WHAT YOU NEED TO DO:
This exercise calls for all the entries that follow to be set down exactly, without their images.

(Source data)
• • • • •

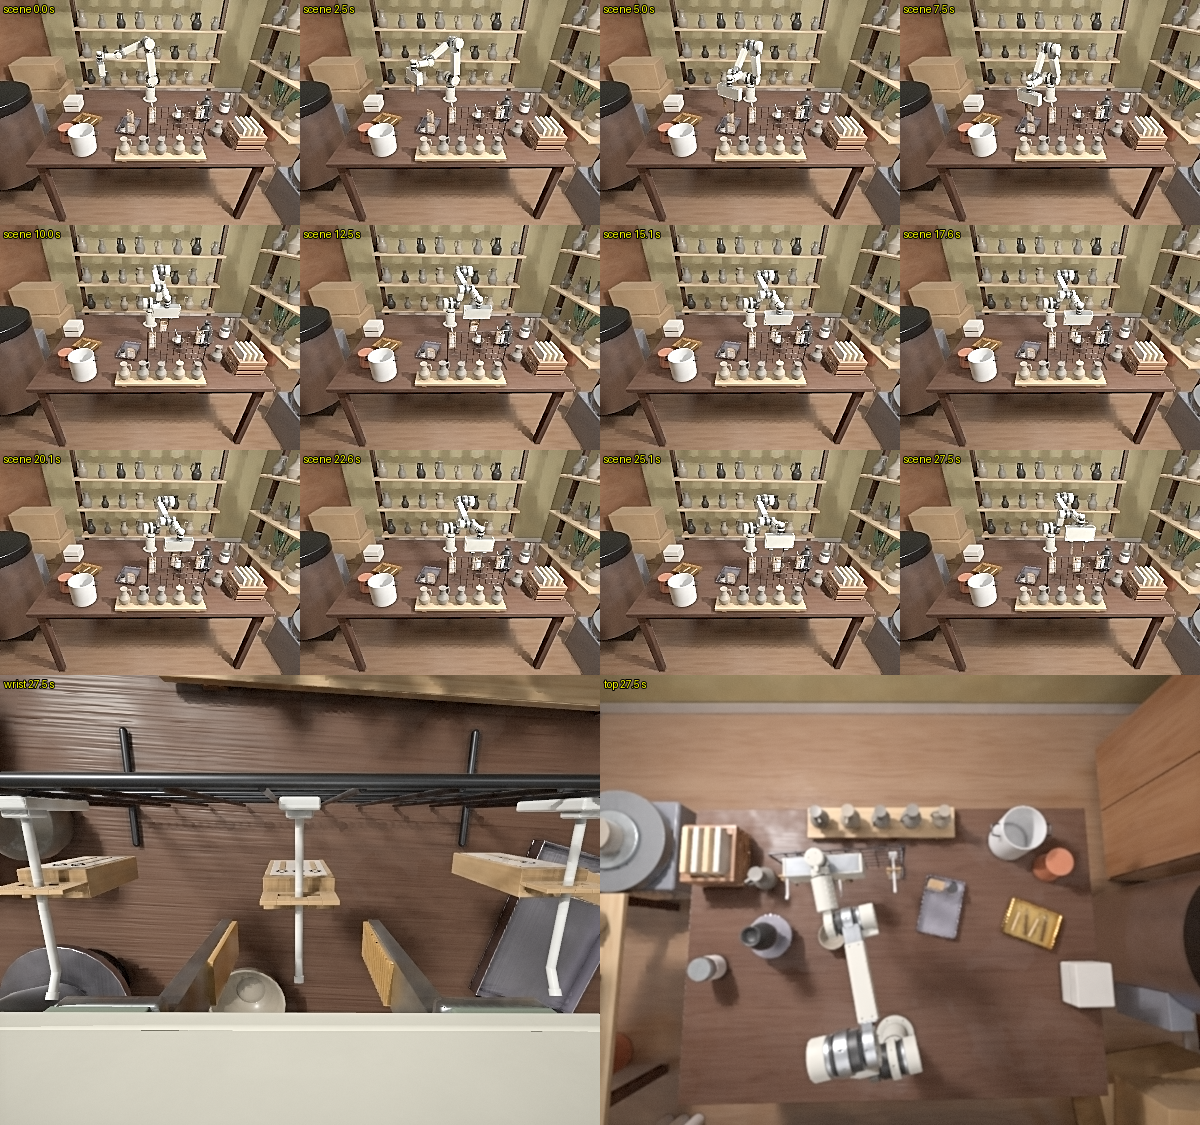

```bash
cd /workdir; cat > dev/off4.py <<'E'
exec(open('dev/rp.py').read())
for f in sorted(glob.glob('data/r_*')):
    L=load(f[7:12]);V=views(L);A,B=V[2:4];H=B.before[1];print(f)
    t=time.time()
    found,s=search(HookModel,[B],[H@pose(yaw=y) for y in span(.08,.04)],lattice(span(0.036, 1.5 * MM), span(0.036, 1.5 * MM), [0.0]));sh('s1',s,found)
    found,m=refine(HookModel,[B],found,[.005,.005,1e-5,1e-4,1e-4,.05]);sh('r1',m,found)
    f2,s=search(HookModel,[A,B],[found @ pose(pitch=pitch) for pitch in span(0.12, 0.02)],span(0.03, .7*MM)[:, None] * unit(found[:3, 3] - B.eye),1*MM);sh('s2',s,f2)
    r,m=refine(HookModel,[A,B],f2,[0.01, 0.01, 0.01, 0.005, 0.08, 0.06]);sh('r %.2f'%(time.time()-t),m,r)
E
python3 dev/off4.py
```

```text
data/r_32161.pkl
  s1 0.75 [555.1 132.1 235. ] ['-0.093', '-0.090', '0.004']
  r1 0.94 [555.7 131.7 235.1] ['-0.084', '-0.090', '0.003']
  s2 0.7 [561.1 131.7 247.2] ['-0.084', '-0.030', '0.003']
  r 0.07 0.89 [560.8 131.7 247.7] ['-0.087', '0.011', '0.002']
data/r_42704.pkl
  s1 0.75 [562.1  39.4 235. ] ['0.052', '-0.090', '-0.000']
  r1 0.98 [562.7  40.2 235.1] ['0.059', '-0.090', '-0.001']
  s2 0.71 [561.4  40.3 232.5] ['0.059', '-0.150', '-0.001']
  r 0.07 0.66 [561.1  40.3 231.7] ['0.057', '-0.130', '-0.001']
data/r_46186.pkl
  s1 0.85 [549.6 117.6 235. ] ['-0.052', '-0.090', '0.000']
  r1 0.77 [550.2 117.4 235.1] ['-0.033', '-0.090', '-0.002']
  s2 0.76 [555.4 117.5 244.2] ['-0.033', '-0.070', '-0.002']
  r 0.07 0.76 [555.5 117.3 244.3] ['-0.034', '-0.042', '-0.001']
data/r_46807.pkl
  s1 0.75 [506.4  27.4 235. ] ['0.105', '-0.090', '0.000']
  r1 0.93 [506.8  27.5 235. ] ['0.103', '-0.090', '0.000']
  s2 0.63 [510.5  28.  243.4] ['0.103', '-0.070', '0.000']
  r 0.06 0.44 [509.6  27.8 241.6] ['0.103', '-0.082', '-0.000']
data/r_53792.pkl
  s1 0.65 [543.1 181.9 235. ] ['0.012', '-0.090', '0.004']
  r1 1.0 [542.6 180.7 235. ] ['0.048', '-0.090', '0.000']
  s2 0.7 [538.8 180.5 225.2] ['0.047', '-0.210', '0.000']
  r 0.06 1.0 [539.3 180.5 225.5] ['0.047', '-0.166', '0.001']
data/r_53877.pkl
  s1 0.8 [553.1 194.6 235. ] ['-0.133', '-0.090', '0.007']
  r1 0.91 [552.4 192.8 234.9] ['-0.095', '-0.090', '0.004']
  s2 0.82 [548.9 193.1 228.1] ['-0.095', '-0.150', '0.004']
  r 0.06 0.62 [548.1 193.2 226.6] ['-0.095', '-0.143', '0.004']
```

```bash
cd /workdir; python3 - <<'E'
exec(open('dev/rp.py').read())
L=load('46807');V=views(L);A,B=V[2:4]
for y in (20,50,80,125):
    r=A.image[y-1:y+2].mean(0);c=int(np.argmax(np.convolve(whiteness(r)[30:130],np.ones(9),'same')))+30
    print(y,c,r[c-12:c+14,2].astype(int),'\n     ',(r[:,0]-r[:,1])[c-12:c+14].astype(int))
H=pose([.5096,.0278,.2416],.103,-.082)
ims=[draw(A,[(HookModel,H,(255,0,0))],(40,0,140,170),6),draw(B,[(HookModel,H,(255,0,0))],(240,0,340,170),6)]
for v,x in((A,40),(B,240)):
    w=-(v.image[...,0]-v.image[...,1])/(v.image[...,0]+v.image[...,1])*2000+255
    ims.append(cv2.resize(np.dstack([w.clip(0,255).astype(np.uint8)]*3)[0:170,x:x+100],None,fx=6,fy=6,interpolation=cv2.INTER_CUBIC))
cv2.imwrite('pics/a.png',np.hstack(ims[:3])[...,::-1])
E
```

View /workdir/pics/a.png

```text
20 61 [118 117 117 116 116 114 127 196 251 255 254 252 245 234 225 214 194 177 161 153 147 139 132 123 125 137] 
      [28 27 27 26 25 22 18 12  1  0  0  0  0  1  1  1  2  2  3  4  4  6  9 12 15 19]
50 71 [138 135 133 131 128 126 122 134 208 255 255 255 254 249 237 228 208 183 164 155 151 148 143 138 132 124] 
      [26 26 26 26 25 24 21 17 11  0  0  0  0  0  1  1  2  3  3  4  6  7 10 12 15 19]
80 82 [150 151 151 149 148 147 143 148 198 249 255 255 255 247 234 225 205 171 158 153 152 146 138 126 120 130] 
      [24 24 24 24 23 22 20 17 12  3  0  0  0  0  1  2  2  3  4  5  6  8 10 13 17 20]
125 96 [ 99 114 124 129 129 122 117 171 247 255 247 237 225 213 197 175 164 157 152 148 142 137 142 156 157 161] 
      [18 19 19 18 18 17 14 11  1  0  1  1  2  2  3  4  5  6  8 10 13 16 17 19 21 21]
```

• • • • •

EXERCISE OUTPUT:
```bash
cd /workdir; cat > dev/off4.py <<'E'
exec(open('dev/rp.py').read())
for f in sorted(glob.glob('data/r_*')):
    L=load(f[7:12]);V=views(L);A,B=V[2:4];H=B.before[1];print(f)
    t=time.time()
    found,s=search(HookModel,[B],[H@pose(yaw=y) for y in span(.08,.04)],lattice(span(0.036, 1.5 * MM), span(0.036, 1.5 * MM), [0.0]));sh('s1',s,found)
    found,m=refine(HookModel,[B],found,[.005,.005,1e-5,1e-4,1e-4,.05]);sh('r1',m,found)
    f2,s=search(HookModel,[A,B],[found @ pose(pitch=pitch) for pitch in span(0.12, 0.02)],span(0.03, .7*MM)[:, None] * unit(found[:3, 3] - B.eye),1*MM);sh('s2',s,f2)
    r,m=refine(HookModel,[A,B],f2,[0.01, 0.01, 0.01, 0.005, 0.08, 0.06]);sh('r %.2f'%(time.time()-t),m,r)
E
python3 dev/off4.py
```

```text
data/r_32161.pkl
  s1 0.75 [555.1 132.1 235. ] ['-0.093', '-0.090', '0.004']
  r1 0.94 [555.7 131.7 235.1] ['-0.084', '-0.090', '0.003']
  s2 0.7 [561.1 131.7 247.2] ['-0.084', '-0.030', '0.003']
  r 0.07 0.89 [560.8 131.7 247.7] ['-0.087', '0.011', '0.002']
data/r_42704.pkl
  s1 0.75 [562.1  39.4 235. ] ['0.052', '-0.090', '-0.000']
  r1 0.98 [562.7  40.2 235.1] ['0.059', '-0.090', '-0.001']
  s2 0.71 [561.4  40.3 232.5] ['0.059', '-0.150', '-0.001']
  r 0.07 0.66 [561.1  40.3 231.7] ['0.057', '-0.130', '-0.001']
data/r_46186.pkl
  s1 0.85 [549.6 117.6 235. ] ['-0.052', '-0.090', '0.000']
  r1 0.77 [550.2 117.4 235.1] ['-0.033', '-0.090', '-0.002']
  s2 0.76 [555.4 117.5 244.2] ['-0.033', '-0.070', '-0.002']
  r 0.07 0.76 [555.5 117.3 244.3] ['-0.034', '-0.042', '-0.001']
data/r_46807.pkl
  s1 0.75 [506.4  27.4 235. ] ['0.105', '-0.090', '0.000']
  r1 0.93 [506.8  27.5 235. ] ['0.103', '-0.090', '0.000']
  s2 0.63 [510.5  28.  243.4] ['0.103', '-0.070', '0.000']
  r 0.06 0.44 [509.6  27.8 241.6] ['0.103', '-0.082', '-0.000']
data/r_53792.pkl
  s1 0.65 [543.1 181.9 235. ] ['0.012', '-0.090', '0.004']
  r1 1.0 [542.6 180.7 235. ] ['0.048', '-0.090', '0.000']
  s2 0.7 [538.8 180.5 225.2] ['0.047', '-0.210', '0.000']
  r 0.06 1.0 [539.3 180.5 225.5] ['0.047', '-0.166', '0.001']
data/r_53877.pkl
  s1 0.8 [553.1 194.6 235. ] ['-0.133', '-0.090', '0.007']
  r1 0.91 [552.4 192.8 234.9] ['-0.095', '-0.090', '0.004']
  s2 0.82 [548.9 193.1 228.1] ['-0.095', '-0.150', '0.004']
  r 0.06 0.62 [548.1 193.2 226.6] ['-0.095', '-0.143', '0.004']
```

```bash
cd /workdir; python3 - <<'E'
exec(open('dev/rp.py').read())
L=load('46807');V=views(L);A,B=V[2:4]
for y in (20,50,80,125):
    r=A.image[y-1:y+2].mean(0);c=int(np.argmax(np.convolve(whiteness(r)[30:130],np.ones(9),'same')))+30
    print(y,c,r[c-12:c+14,2].astype(int),'\n     ',(r[:,0]-r[:,1])[c-12:c+14].astype(int))
H=pose([.5096,.0278,.2416],.103,-.082)
ims=[draw(A,[(HookModel,H,(255,0,0))],(40,0,140,170),6),draw(B,[(HookModel,H,(255,0,0))],(240,0,340,170),6)]
for v,x in((A,40),(B,240)):
    w=-(v.image[...,0]-v.image[...,1])/(v.image[...,0]+v.image[...,1])*2000+255
    ims.append(cv2.resize(np.dstack([w.clip(0,255).astype(np.uint8)]*3)[0:170,x:x+100],None,fx=6,fy=6,interpolation=cv2.INTER_CUBIC))
cv2.imwrite('pics/a.png',np.hstack(ims[:3])[...,::-1])
E
```

View /workdir/pics/a.png

```text
20 61 [118 117 117 116 116 114 127 196 251 255 254 252 245 234 225 214 194 177 161 153 147 139 132 123 125 137] 
      [28 27 27 26 25 22 18 12  1  0  0  0  0  1  1  1  2  2  3  4  4  6  9 12 15 19]
50 71 [138 135 133 131 128 126 122 134 208 255 255 255 254 249 237 228 208 183 164 155 151 148 143 138 132 124] 
      [26 26 26 26 25 24 21 17 11  0  0  0  0  0  1  1  2  3  3  4  6  7 10 12 15 19]
80 82 [150 151 151 149 148 147 143 148 198 249 255 255 255 247 234 225 205 171 158 153 152 146 138 126 120 130] 
      [24 24 24 24 23 22 20 17 12  3  0  0  0  0  1  2  2  3  4  5  6  8 10 13 17 20]
125 96 [ 99 114 124 129 129 122 117 171 247 255 247 237 225 213 197 175 164 157 152 148 142 137 142 156 157 161] 
      [18 19 19 18 18 17 14 11  1  0  1  1  2  2  3  4  5  6  8 10 13 16 17 19 21 21]
```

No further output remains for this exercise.